There are two launch policies, which define whether a function is launched in a separate thread or not: std::launch::async and std::launch::deferred.

If the async flag is set, then a callable function will be executed in a separate thread.
If the deferred flag is set, a callable function will be stored together with its arguments, but the std::async function will not launch a new thread. Moreover, the callable function will be executed if either future::get() or future::wait() is called.
If neither of flags is set, it is up to the implementation to decide which policy to choose.

In Essence, what is the Default Policy?

Let us understand which policy is the default in the major implementations of the C++ standard library.

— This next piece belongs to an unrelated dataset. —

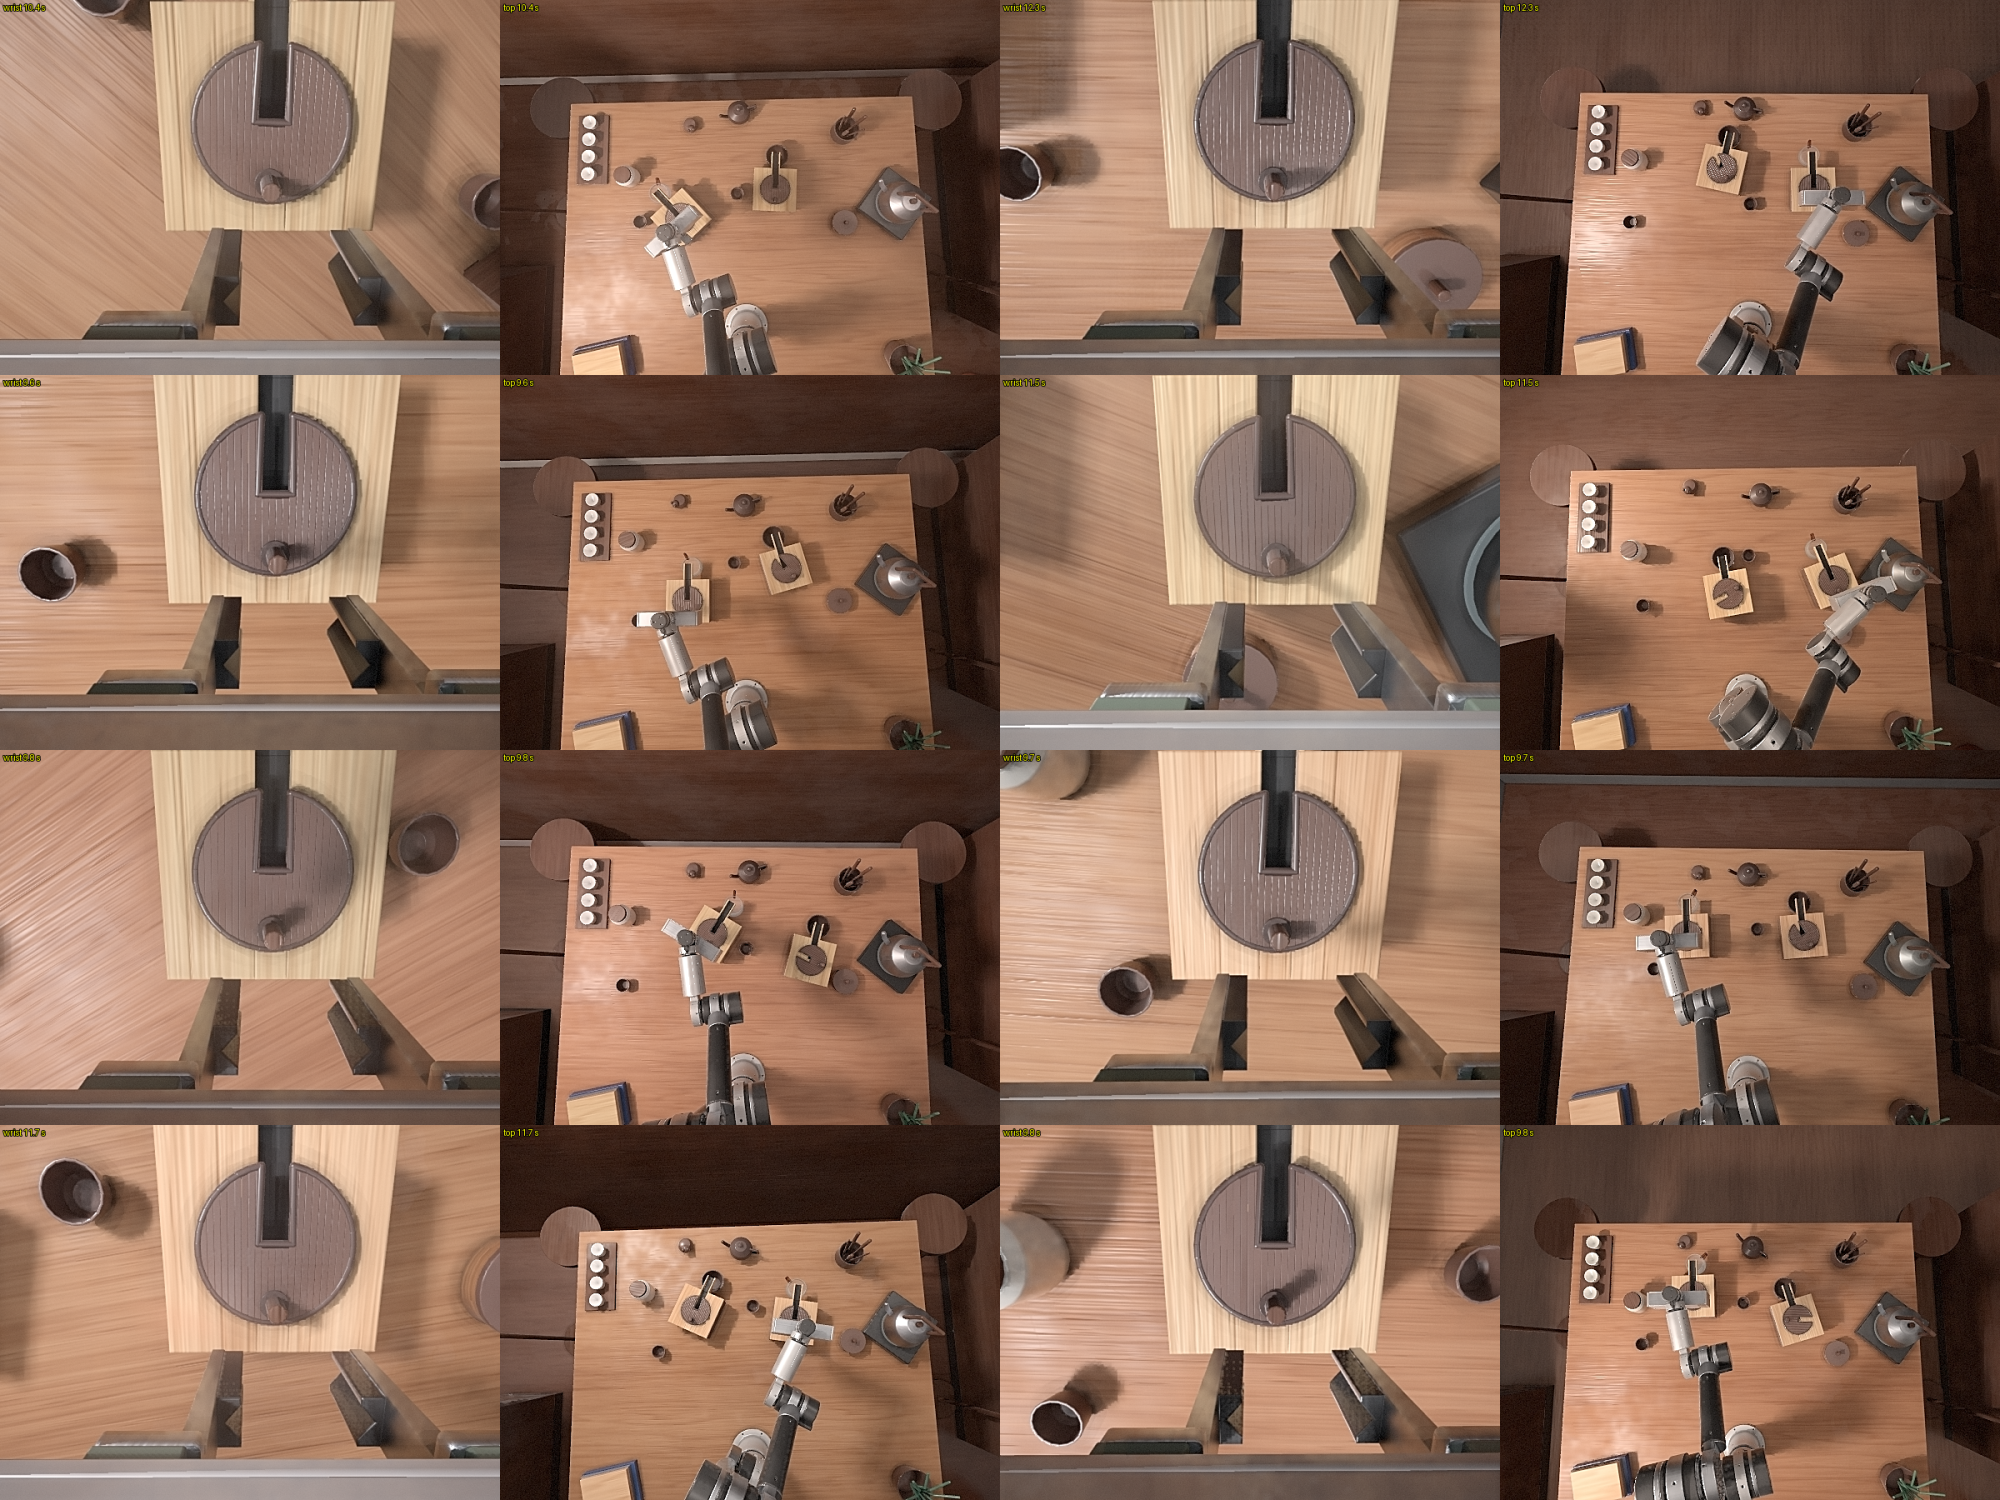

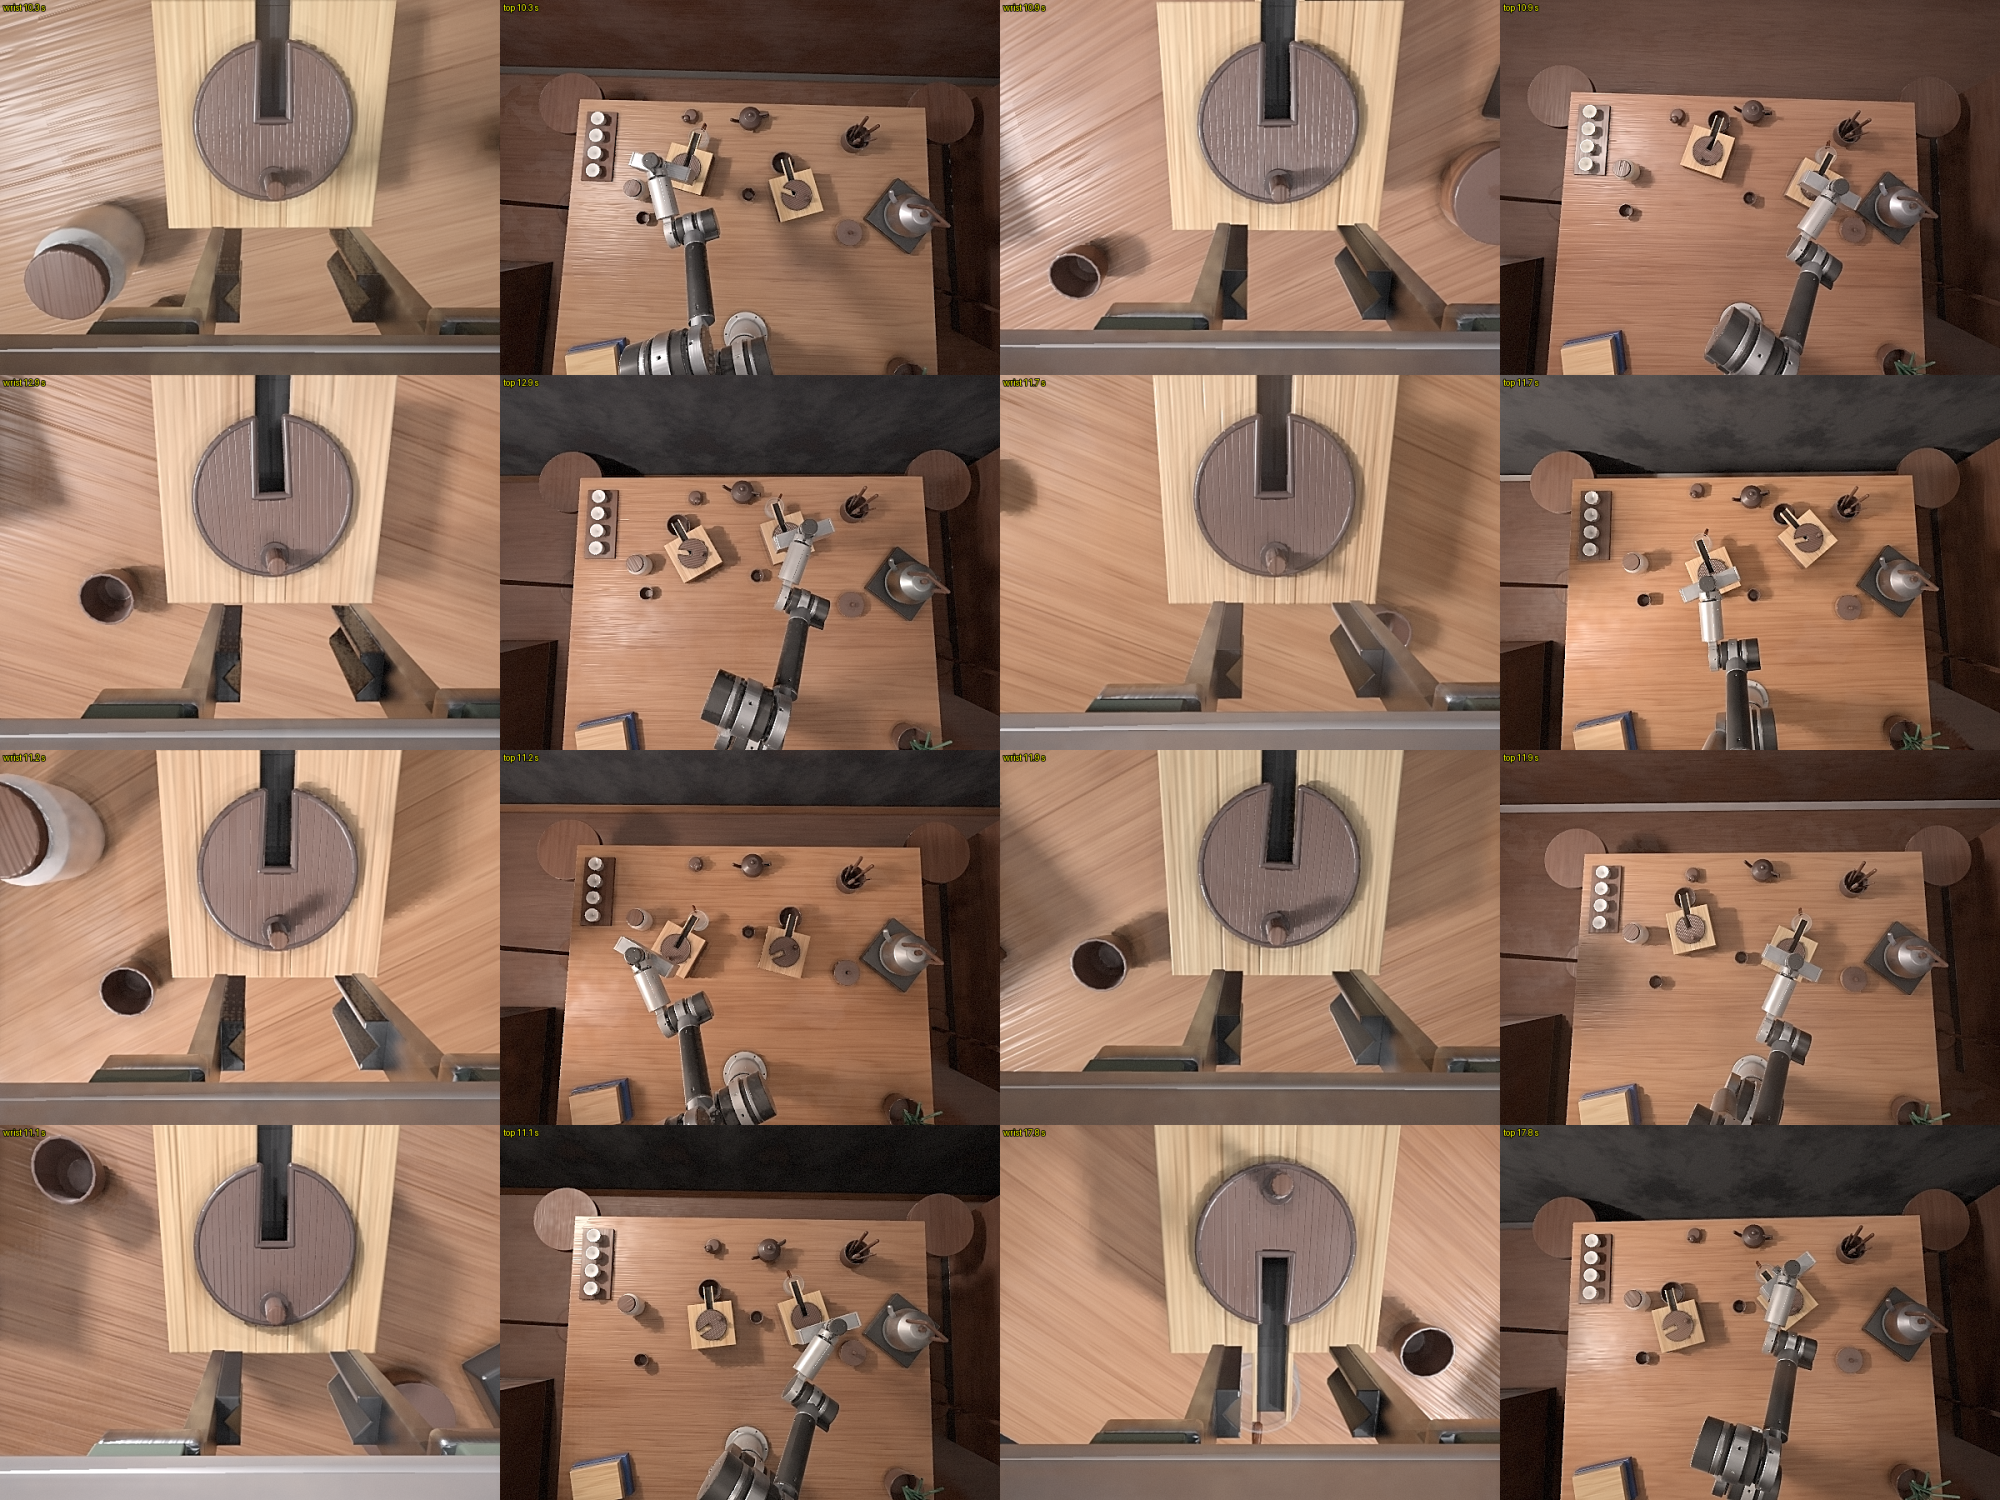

In GCC, the default option is launch::async|launch::deferred:

/// async, potential overload
template<typename _Fn, typename... _Args>
  _GLIBCXX_NODISCARD inline future<__async_result_of<_Fn, _Args...>>
  async(_Fn&& __fn, _Args&&... __args)
  {
    return std::async(launch::async|launch::deferred,
    std::forward<_Fn>(__fn),
    std::forward<_Args>(__args)...);
  }

In actuality, the chosen policy will be launch::async (lines 11 and 27):

  /// async
  template<typename _Fn, typename... _Args>
    _GLIBCXX_NODISCARD future<__async_result_of<_Fn, _Args...>>
    async(launch __policy, _Fn&& __fn, _Args&&... __args)
    {
      std::shared_ptr<__future_base::_State_base> __state;
      if ((__policy & launch::async) == launch::async)
 {
   __try
     {
       __state = __future_base::_S_make_async_state(
    std::thread::__make_invoker(std::forward<_Fn>(__fn),
           std::forward<_Args>(__args)...)
    );
     }
#if __cpp_exceptions
   catch(const system_error& __e)
     {
       if (__e.code() != errc::resource_unavailable_try_again
    || (__policy & launch::deferred) != launch::deferred)
  throw;
     }
#endif
 }
      if (!__state)
 {
   __state = __future_base::_S_make_deferred_state(
       std::thread::__make_invoker(std::forward<_Fn>(__fn),
       std::forward<_Args>(__args)...));
 }
      return future<__async_result_of<_Fn, _Args...>>(__state);
    }

LLVM has a special launch policy, launch::any, for the default option:

template <class _Fp, class... _Args>
_LIBCPP_NODISCARD_AFTER_CXX17 inline _LIBCPP_INLINE_VISIBILITY
future<typename __invoke_of<typename decay<_Fp>::type, typename decay<_Args>::type...>::type>
async(_Fp&& __f, _Args&&... __args)
{
    return _VSTD::async(launch::any, _VSTD::forward<_Fp>(__f),
                                    _VSTD::forward<_Args>(__args)...);
}

It is defined as a combination of launch::async and launch::deferred.

enum class launch
{
    async = 1,
    deferred = 2,
    any = async | deferred
};

However, the actual selection will be launch::async (lines 13 and 21):

template <class _Fp, class... _Args>
_LIBCPP_NODISCARD_AFTER_CXX17
future<typename __invoke_of<typename decay<_Fp>::type, typename decay<_Args>::type...>::type>
async(launch __policy, _Fp&& __f, _Args&&... __args)
{
    typedef __async_func<typename decay<_Fp>::type, typename decay<_Args>::type...> _BF;
    typedef typename _BF::_Rp _Rp;

#ifndef _LIBCPP_NO_EXCEPTIONS
    try
    {
#endif
        if (__does_policy_contain(__policy, launch::async))
        return _VSTD::__make_async_assoc_state<_Rp>(_BF(__decay_copy(_VSTD::forward<_Fp>(__f)),
                                                     __decay_copy(_VSTD::forward<_Args>(__args))...));
#ifndef _LIBCPP_NO_EXCEPTIONS
    }
    catch ( ... ) { if (__policy == launch::async) throw ; }
#endif

    if (__does_policy_contain(__policy, launch::deferred))
        return _VSTD::__make_deferred_assoc_state<_Rp>(_BF(__decay_copy(_VSTD::forward<_Fp>(__f)),
                                                        __decay_copy(_VSTD::forward<_Args>(__args))...));
    return future<_Rp>{};
}

The same can be concluded for MSVC’s default policy:

template <class _Ret, class _Fty>
_Associated_state<typename _P_arg_type<_Ret>::type>* _Get_associated_state(
    launch _Psync, _Fty&& _Fnarg) { // construct associated asynchronous state object for the launch type
    switch (_Psync) { // select launch type
    case launch::deferred:
        return new _Deferred_async_state<_Ret>(_STD forward<_Fty>(_Fnarg));
    case launch::async: // TRANSITION, fixed in vMajorNext, should create a new thread here
    default:
        return new _Task_async_state<_Ret>(_STD forward<_Fty>(_Fnarg));
    }
}

It can therefore be confirmed that, at least for now, all three implementations **have the same default launch policy, which is launch::async.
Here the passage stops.